Epic questions. I can do a few.
1/ Yes. Higher multiplier at lower bsck is going to perform worse than higher bsck at the same clock. The difference might not be deemed significant but it is definitely there. The appeal to the extreme editions as I see it is running a bsck of 200, which is within the normal motherboard limits of 220 or so, and then whatever multiplier you can get to. You can also kill the dirty mess that is turbo, since you don't need that extra +1 multi. Something like 200x25 would be the one I'd shoot for, but you're not getting that on air and probably not on water.
2/. Most people take the vid range as safe. Up to 1.375V for you. I am scathing of this, just because Intel say they'll sell a chip which runs at this voltage does not mean it is the limit or that it is safe. Stock voltage depends on chip, I'd expect around 1.1V or so. Stock ram voltage is 1.5V, that's almost certainly going up to 1.66V (1.65V if the board lets you pick this). However you've asked what's safe.
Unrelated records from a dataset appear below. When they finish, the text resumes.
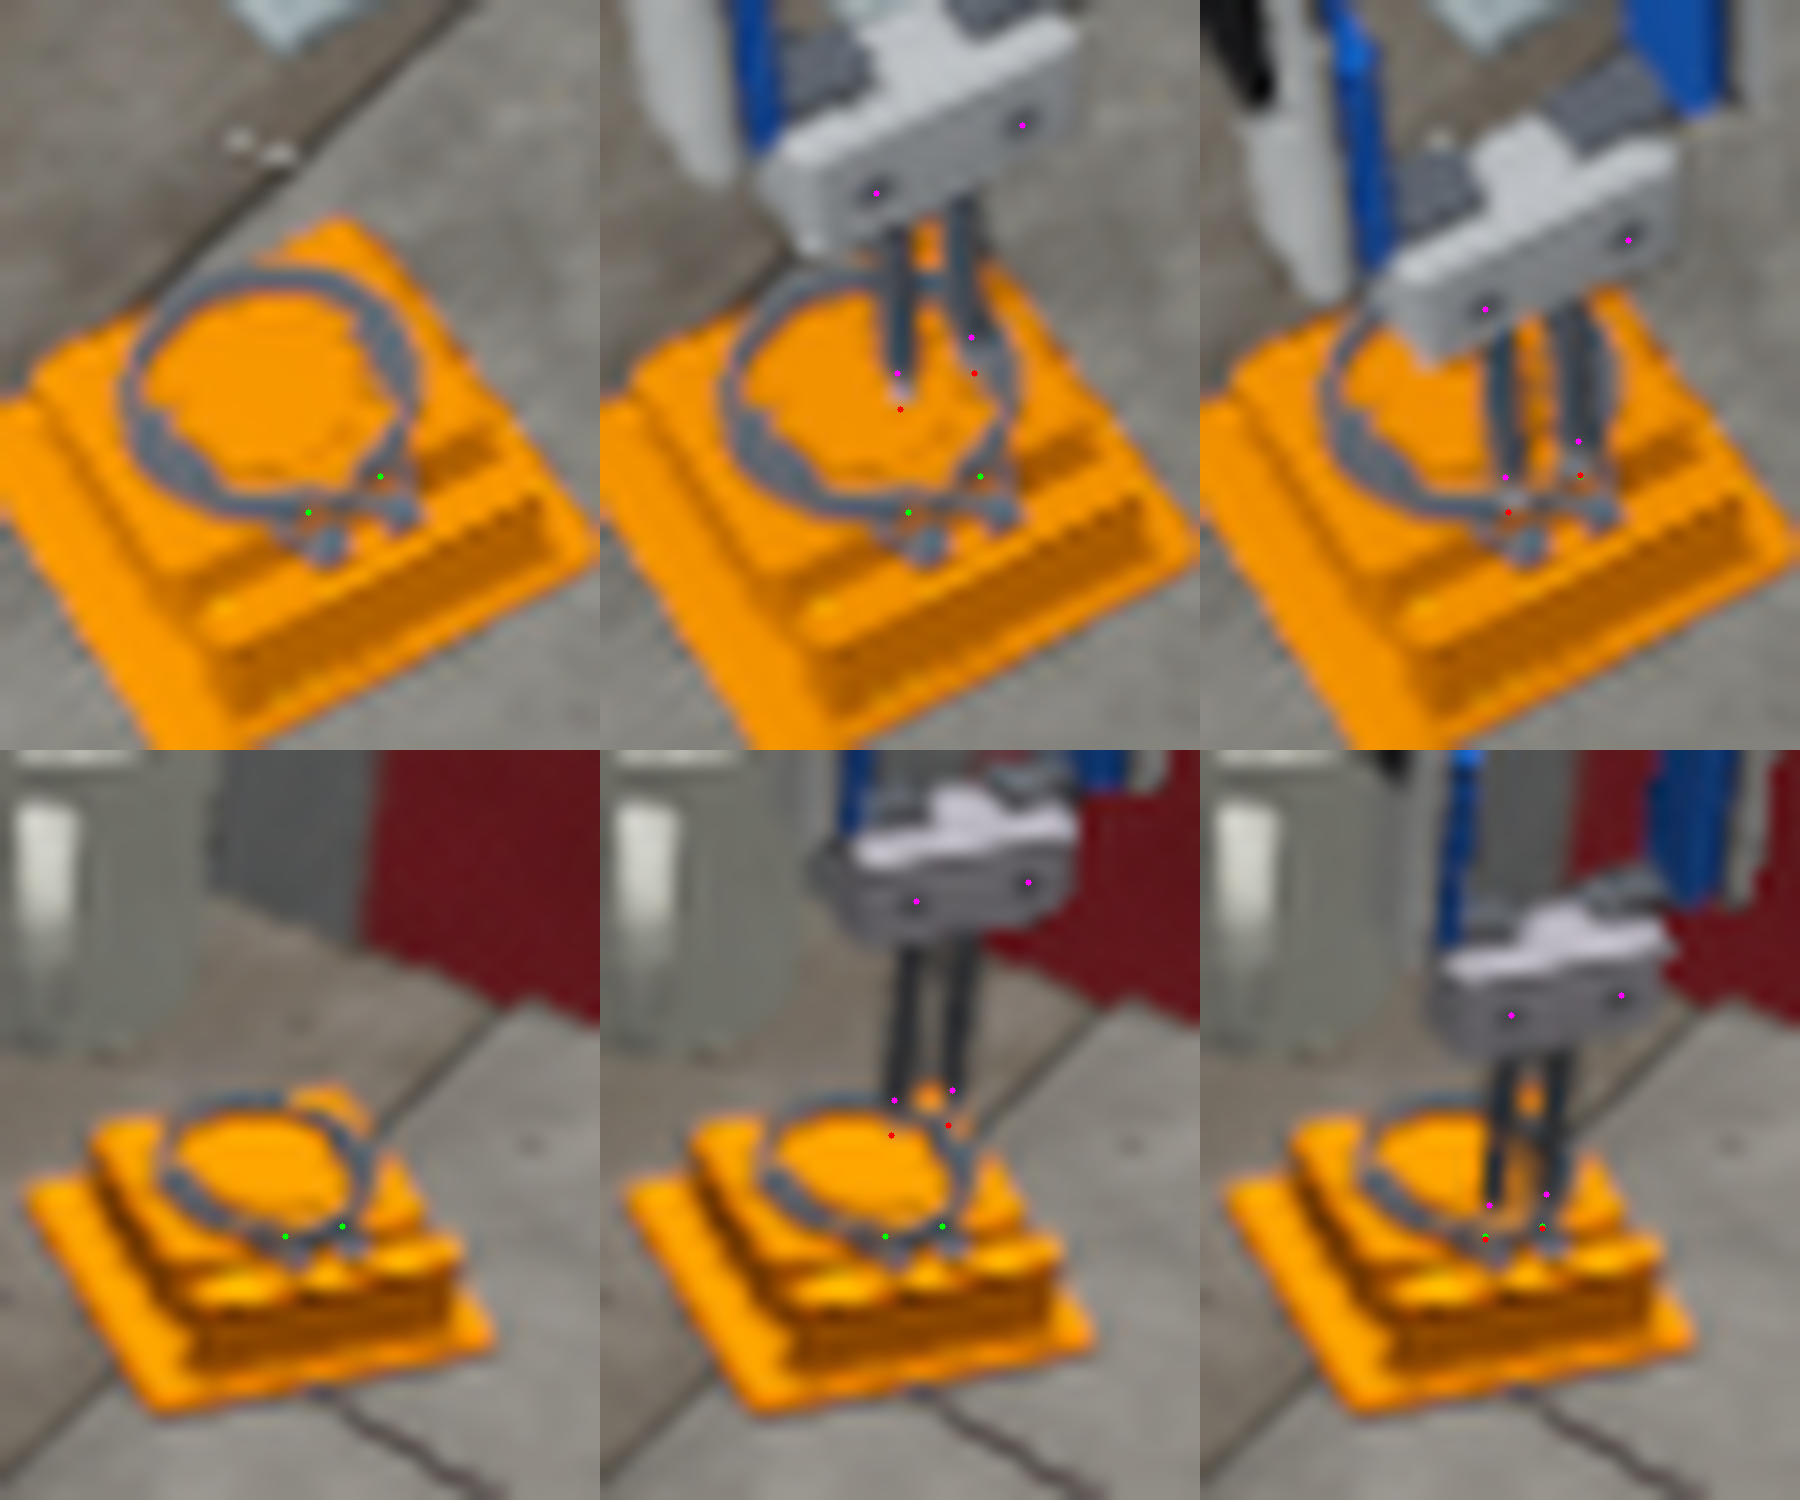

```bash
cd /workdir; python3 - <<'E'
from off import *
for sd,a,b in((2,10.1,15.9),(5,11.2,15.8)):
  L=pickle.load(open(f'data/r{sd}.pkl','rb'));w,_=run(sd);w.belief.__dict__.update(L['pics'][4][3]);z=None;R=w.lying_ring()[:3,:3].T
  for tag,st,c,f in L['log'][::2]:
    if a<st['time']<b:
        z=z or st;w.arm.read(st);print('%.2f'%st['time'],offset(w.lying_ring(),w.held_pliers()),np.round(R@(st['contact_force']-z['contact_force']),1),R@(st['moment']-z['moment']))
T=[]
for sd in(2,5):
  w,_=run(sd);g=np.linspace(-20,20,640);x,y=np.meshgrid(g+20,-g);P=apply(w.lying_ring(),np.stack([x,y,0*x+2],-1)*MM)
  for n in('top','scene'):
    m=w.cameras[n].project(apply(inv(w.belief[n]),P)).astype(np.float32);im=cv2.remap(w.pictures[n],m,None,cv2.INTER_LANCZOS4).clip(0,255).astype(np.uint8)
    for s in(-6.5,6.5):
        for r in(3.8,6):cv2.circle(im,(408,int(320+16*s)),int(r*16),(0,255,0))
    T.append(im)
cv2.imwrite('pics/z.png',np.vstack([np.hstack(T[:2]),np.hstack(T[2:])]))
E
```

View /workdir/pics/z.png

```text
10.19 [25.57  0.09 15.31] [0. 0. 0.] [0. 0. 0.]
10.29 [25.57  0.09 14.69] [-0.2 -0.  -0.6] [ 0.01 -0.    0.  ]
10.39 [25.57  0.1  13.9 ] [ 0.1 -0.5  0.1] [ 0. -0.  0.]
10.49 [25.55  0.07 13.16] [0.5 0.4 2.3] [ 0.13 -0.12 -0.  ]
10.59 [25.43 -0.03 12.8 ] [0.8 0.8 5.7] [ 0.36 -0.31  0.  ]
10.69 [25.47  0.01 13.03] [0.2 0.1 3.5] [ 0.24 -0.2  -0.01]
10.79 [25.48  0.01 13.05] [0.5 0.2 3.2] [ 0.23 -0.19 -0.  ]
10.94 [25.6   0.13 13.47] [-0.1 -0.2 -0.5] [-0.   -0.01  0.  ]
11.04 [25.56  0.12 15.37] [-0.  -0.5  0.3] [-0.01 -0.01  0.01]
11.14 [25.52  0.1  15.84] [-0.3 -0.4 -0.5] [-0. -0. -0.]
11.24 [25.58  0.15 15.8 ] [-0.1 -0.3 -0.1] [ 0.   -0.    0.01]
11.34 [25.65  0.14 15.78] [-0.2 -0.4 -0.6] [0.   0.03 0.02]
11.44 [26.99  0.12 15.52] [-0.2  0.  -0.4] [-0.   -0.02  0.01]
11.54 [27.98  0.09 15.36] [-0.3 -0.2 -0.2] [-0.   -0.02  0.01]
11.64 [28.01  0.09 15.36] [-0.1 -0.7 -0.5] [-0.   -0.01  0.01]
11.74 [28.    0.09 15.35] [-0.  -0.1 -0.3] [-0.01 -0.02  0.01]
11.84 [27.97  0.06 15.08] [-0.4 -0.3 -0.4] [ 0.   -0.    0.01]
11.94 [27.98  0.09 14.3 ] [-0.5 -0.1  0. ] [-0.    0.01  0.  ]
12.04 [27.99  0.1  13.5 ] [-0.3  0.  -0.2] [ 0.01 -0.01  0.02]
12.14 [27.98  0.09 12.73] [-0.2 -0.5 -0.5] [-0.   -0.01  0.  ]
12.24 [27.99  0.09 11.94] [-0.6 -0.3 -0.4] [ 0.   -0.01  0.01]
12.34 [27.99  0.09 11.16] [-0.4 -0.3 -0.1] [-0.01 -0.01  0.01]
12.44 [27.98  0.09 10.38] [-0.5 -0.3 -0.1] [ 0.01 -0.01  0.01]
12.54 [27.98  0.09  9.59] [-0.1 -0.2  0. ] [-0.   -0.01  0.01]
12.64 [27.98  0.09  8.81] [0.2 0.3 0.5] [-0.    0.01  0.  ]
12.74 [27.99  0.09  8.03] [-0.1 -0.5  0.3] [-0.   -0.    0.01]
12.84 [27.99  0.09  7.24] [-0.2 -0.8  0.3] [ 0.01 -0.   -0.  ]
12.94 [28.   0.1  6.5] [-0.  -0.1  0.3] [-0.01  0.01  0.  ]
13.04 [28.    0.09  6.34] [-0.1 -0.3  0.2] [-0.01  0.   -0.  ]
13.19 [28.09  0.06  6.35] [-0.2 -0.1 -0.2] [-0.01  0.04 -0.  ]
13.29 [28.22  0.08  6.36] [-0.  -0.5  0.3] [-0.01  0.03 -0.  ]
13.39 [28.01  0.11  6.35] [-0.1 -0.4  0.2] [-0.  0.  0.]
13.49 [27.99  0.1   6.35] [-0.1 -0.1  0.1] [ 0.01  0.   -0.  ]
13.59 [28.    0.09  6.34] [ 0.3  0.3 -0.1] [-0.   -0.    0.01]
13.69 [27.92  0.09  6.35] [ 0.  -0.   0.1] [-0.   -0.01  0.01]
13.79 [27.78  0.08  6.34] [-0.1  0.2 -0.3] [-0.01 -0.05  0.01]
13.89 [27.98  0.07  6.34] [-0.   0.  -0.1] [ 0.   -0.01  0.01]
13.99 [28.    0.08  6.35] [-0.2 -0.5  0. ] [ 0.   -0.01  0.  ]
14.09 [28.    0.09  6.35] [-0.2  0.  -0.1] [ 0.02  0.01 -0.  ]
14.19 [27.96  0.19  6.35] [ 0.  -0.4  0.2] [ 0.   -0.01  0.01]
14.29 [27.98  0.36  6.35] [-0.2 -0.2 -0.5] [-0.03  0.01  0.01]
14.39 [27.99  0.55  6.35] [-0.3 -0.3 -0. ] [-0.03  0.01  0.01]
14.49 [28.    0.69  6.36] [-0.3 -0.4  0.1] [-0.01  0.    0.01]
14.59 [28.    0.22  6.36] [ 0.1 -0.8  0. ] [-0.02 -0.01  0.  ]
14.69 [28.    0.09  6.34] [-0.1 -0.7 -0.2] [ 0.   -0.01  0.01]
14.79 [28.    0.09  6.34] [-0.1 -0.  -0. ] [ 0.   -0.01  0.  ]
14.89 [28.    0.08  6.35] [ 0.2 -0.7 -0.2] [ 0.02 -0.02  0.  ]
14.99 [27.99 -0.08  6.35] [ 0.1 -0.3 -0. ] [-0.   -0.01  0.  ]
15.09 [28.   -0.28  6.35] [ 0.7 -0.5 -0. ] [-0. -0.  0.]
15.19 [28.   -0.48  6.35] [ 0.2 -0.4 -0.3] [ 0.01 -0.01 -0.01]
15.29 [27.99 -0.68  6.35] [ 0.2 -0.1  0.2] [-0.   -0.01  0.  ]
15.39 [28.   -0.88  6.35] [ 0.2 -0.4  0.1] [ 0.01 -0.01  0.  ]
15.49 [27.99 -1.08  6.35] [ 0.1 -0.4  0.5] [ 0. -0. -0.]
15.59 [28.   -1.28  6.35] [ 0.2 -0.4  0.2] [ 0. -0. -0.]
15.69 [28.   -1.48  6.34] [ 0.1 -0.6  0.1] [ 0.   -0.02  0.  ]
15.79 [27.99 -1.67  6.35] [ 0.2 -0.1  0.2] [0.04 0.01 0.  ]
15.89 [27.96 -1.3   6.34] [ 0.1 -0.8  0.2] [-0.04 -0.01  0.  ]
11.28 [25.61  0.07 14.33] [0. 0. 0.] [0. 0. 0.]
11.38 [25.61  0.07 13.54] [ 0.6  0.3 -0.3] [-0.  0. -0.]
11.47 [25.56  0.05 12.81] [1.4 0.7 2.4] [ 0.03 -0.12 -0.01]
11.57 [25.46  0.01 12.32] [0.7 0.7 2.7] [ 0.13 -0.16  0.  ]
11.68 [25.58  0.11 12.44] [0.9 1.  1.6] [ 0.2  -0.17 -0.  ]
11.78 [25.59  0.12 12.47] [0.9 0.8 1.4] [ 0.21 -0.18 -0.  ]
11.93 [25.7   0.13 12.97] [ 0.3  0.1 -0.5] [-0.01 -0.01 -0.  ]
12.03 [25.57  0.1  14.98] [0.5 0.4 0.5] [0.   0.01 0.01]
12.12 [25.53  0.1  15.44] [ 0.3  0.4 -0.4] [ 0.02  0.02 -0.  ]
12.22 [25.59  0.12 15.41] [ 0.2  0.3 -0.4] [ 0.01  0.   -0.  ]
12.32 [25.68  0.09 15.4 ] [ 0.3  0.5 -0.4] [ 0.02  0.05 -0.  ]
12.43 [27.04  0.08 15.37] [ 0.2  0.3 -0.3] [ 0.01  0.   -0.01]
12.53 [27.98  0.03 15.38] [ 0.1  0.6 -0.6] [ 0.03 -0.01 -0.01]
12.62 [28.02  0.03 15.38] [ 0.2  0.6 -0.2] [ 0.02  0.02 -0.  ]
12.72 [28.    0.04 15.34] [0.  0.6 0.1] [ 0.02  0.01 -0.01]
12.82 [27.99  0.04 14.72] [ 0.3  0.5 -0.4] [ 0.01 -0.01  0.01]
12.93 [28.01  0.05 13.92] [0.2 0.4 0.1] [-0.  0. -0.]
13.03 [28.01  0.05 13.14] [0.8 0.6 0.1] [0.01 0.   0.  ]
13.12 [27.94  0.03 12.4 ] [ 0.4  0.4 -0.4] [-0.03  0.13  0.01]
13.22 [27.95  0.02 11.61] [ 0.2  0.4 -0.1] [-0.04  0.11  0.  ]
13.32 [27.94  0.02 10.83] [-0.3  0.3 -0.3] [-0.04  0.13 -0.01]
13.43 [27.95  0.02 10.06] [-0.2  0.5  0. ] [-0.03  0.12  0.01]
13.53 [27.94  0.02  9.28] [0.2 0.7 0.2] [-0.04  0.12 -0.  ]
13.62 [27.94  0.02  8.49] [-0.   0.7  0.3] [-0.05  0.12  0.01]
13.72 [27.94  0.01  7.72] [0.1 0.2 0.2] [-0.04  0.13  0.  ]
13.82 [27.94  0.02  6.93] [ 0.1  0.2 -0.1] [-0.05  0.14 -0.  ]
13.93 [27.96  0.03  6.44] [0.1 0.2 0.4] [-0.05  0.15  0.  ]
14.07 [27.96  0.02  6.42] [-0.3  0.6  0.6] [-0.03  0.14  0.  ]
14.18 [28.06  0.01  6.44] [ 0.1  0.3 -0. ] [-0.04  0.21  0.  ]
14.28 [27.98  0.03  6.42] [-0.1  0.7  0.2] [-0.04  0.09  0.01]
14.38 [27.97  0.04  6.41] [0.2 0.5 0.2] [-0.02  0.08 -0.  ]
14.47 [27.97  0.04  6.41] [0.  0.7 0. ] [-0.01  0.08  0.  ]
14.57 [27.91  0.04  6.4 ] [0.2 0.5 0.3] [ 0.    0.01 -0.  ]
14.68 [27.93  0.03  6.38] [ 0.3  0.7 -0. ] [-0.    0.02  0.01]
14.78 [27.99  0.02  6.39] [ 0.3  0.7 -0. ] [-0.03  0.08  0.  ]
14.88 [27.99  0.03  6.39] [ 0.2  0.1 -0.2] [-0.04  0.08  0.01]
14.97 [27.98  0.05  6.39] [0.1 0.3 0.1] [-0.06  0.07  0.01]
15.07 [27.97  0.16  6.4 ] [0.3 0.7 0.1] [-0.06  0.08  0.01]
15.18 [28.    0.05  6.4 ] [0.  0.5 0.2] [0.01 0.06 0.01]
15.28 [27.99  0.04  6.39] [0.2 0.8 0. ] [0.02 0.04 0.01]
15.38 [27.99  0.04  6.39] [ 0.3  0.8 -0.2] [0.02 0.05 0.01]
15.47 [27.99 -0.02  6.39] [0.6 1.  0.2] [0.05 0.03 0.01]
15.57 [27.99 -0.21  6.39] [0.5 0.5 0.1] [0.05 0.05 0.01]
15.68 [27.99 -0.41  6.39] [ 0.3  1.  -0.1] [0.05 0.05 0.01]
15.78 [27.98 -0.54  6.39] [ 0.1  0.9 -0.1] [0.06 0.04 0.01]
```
A safe voltage is one which does not cause measurable deterioration during the lifespan of the product. However what is safe is a function of temperature. 1.5V at -50 degrees is probably fine, 1.5V at 120 degrees is likely to kill it. It depends on what you're cooling it with. Most people on air seem to be at 1.3V or lower, otherwise they cannot control the temperatures. I don't know what I'll run on, probably whatever keeps the processor below about 80 degrees or when I hit diminishing returns. Currently 1.2 or so for 4ghz [ I'm having temperature issues with the motherboard, so am going to have to cool that more competently before pushing further. I hope you're aiming fans at the mosfets.] It's personal choice really. I'm going to push mine relatively hard, because I think processors are harder than people give credit for. However I will
not use load line calibration, were I doing so I'd set am much lower safe voltage. llc causes spikes of far above what is set in the bios and generally makes bugger all sense, it's also violating intels voltage supply regulations. All you get is the peace of mind of the voltage not going down with load.
3/ Pretty certain if you just change multi, everything else stays the same. QPI is probably going to need more voltage, its the analogue of P45 northbridge voltage. So more qpi voltage when clocks go up, when ram is pushed harder etc. I'm unsure as to what is considered safe, but as its on processor die putting it up makes things hotter, and a cold processor can probably take a lot more on the qpi.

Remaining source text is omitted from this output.